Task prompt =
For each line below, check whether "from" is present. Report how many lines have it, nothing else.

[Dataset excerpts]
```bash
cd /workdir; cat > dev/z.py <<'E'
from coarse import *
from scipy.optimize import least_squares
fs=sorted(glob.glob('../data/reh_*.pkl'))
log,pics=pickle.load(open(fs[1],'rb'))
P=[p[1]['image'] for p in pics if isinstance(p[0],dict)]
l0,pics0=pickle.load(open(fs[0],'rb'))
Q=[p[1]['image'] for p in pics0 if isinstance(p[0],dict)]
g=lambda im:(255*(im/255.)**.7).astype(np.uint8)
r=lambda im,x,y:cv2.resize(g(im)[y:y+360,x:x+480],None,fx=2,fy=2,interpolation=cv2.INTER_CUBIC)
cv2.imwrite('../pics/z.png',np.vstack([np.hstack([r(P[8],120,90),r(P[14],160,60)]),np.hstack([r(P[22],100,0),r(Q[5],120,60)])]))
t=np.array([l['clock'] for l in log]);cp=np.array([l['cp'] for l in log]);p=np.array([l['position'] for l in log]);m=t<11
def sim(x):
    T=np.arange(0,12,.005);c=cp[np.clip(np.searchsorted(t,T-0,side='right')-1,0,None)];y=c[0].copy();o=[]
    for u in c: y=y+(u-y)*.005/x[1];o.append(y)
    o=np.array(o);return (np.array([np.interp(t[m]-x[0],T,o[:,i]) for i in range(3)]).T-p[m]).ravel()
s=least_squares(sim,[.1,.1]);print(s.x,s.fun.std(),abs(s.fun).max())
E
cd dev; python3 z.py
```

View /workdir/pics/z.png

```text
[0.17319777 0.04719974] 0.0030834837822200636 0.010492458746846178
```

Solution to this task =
2